En la tercera temporada llegará el punto alto (en algunos momentos de la segunda parte, la historia se vuelve monótona y algo densa). La llegada de un enemigo en común (John Hearst) genera un vínculo en los personajes que parecían imposibles de acercarse. La fórmula es perfecta. El punto ideal de suspenso, drama y entretenimiento (el capítulo 11 de la última temporada entrará en el top 10 de los mejores de la historia).

HBO sabe hacer las cosas bien. Para filmar Deadwood, recreó un pueblo de 1870 con precisión y calidad. Brilló en la escenografía, sacó diferencia en el maquillaje, el vestuario y las actuaciones. Es imposible desconfiar del armado. Cada caminata en el pueblo tiene vida propia, con decenas de personajes extra y el cuidado en cada uno de los detalles. Todo se filmó con maestría, como para lucir el sacrificio. La música al final de cada capítulo es una caricia al buen gusto. La crítica se rindió a los pies de esta producción, que ganó ocho Emmys y un Globo de Oro. El público, aunque nunca fue masivo, le reconoció el mérito. Pero la serie era demasiado costosa. Y tuvieron que abandonar el pueblo. Después de la tercera temporada, HBO le dio la posibilidad a Milch de cerrar la historia con sólo seis capítulos. Él no aceptó. Luego se acordó en la posibilidad de generar dos películas. Pero el proyecto se cayó. La historia, entonces, tiene un final injusto que no termina de cerrar del todo. Aunque no por eso hace que el camino deje de ser casi perfecto, sí es una pena no conocer resoluciones que merecían ser contadas (se supone que en la edición de DVD se cierran varias cuestiones).
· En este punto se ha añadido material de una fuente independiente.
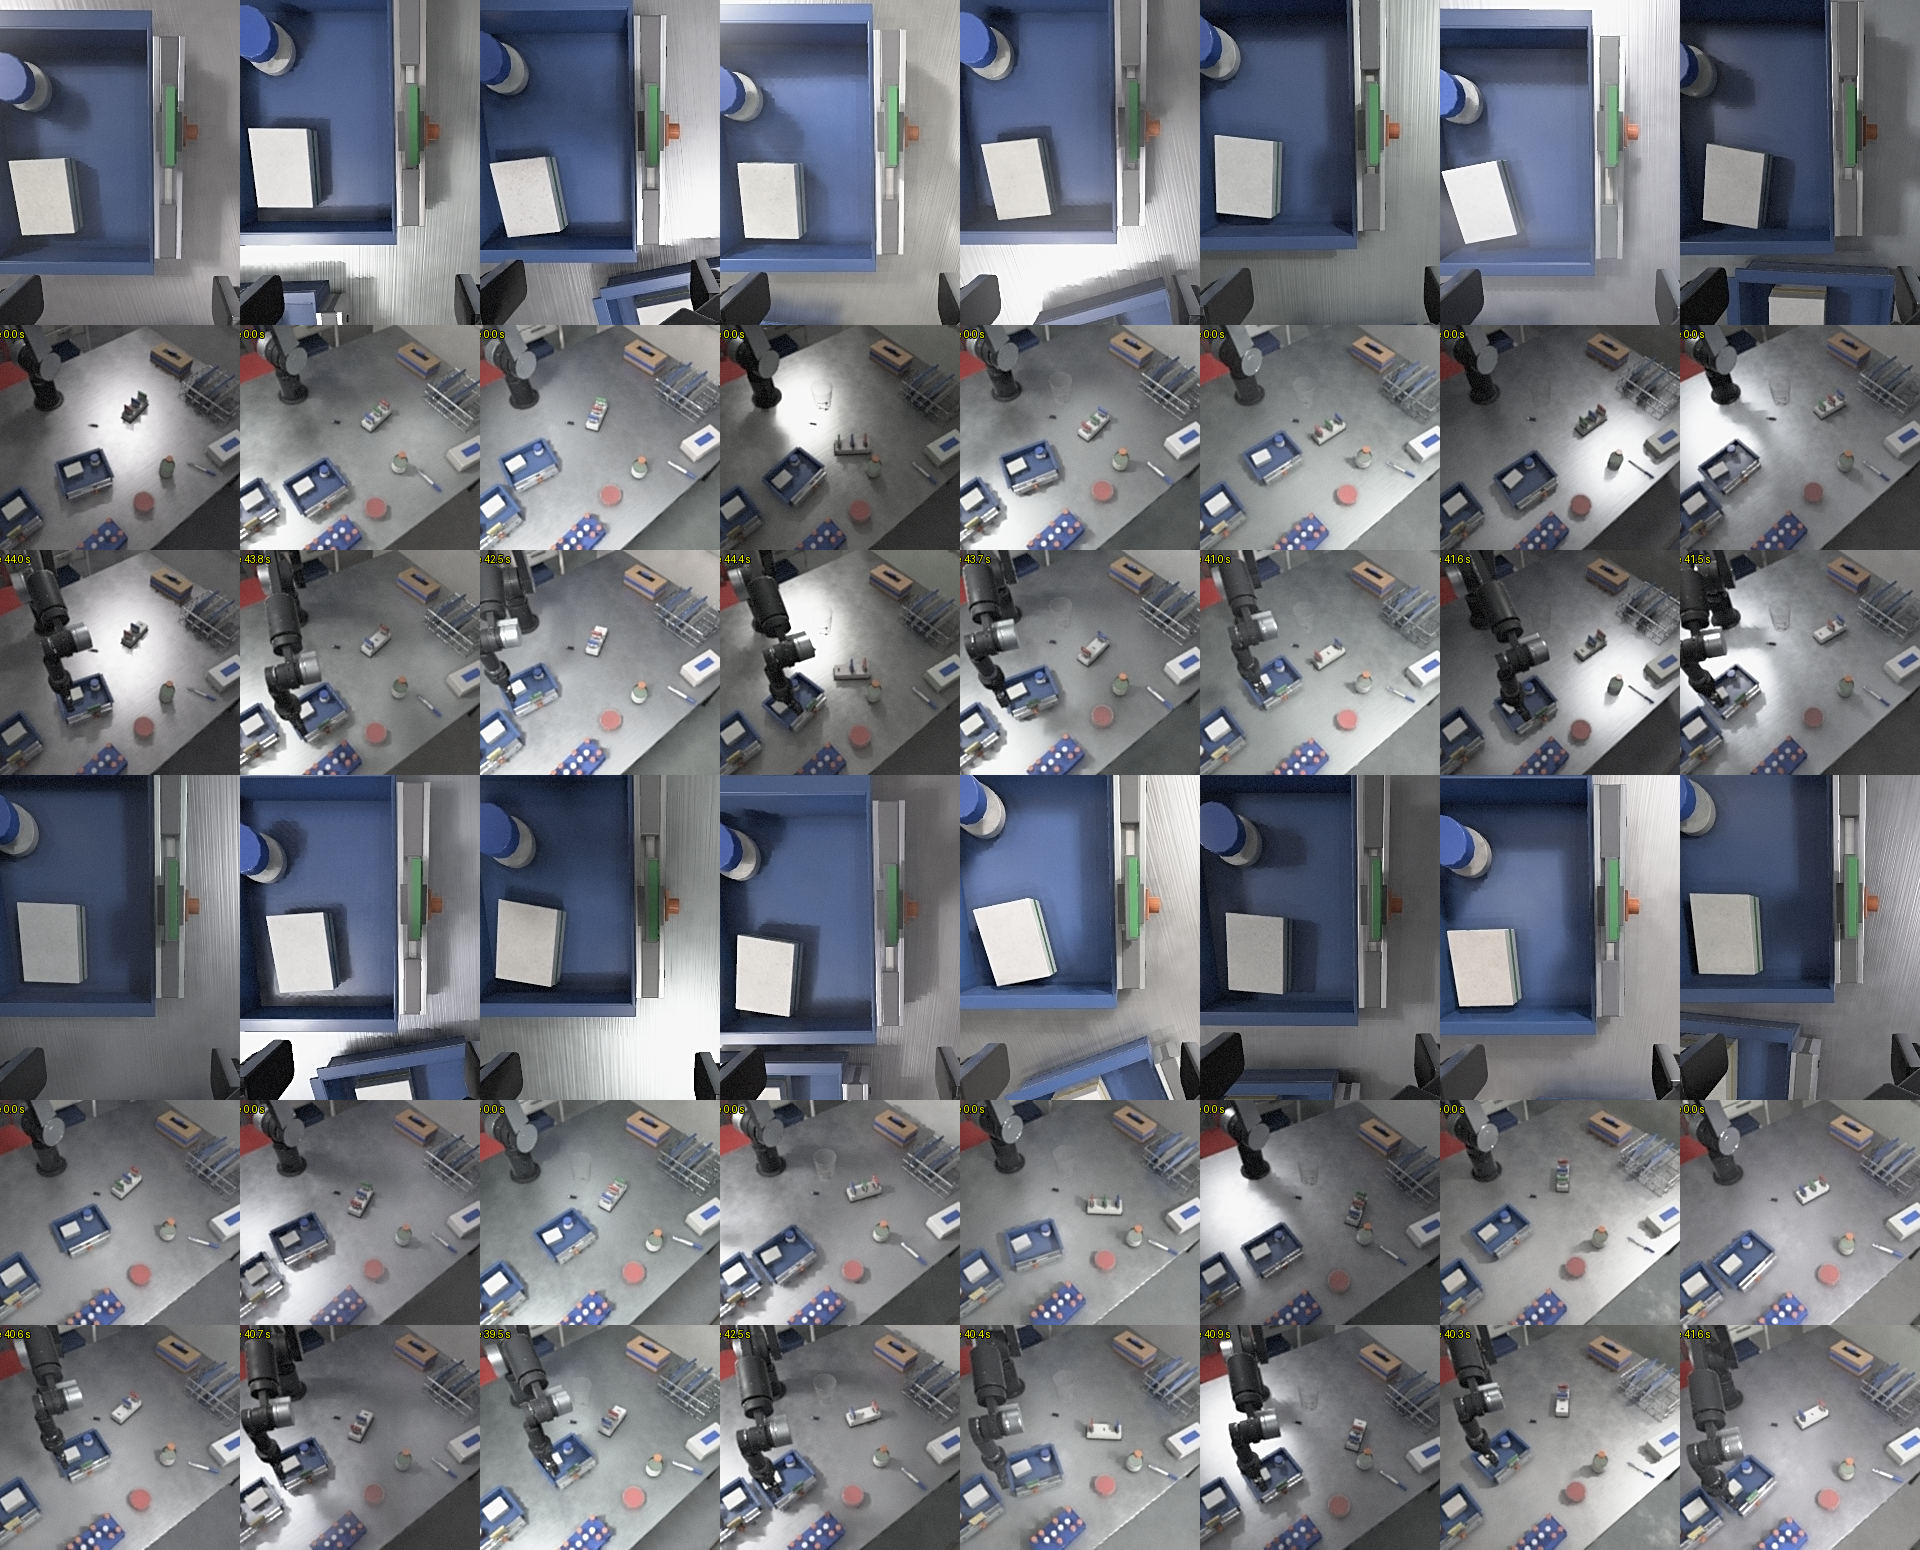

Wu es otro de los personajes clave de Deadwood. Es un chino que pisa fuerte en la comunidad. Maneja a los extranjeros del pueblo y tiene una empatía inexplicable con Swearengen. En su casa tiene un repugnante espacio para cerdos. No los alimenta nunca. Los deja hambrientos, desesperados. Les otorga un espacio chico, a la vista de todos. Huelen mal. Los cerdos sólo se preocupan por el próximo bocado, que llega según las rachas. Cuando en el pueblo hay acción, saben que recibirán algún premio. Esperan un cuerpo cuando en Deadwood se escuchan gritos, disparos o el simple afilamiento de cuchillos. Y, cuando les llega el turno, no hacen más que devorar. No queda nada. Ni los huesos. Todos en el pueblo lo saben: deshacerse de un cuerpo es fácil gracias a los cerdos de Wu.

Como ocurrió con Carnivale o Luck, aunque por diferentes motivos, HBO no tuvo miedo de tirar a Deadwood a los cerdos cuando la historia todavía daba para más. Es el canal más prestigioso. Cambió las reglas de juego. Modificó el paradigma. Se hizo popular con el éxito de Los Soprano. Logró aprobación unánime con Six Feet Under. Enamoró al público de culto con The Wire, una serie con mucho menor rating que la de Milch. Pero, en 2006, no pudo bancar la cuestión económica. No hizo el esfuerzo por un producto imprescindible. Se equivocó, se apuró. Resignó su sello, el de priorizar la calidad sobre cualquier otra cosa.

Deadwood está en el panteón. Este año, cuando se cumplieron 10 años de su debut, certificó que envejeció como los buenos vinos. Se trata de una cosecha especial a la que le dieron la espalda. Los cerdos deberían atragantarse. Es imposible no hacerlo ante tanta calidad.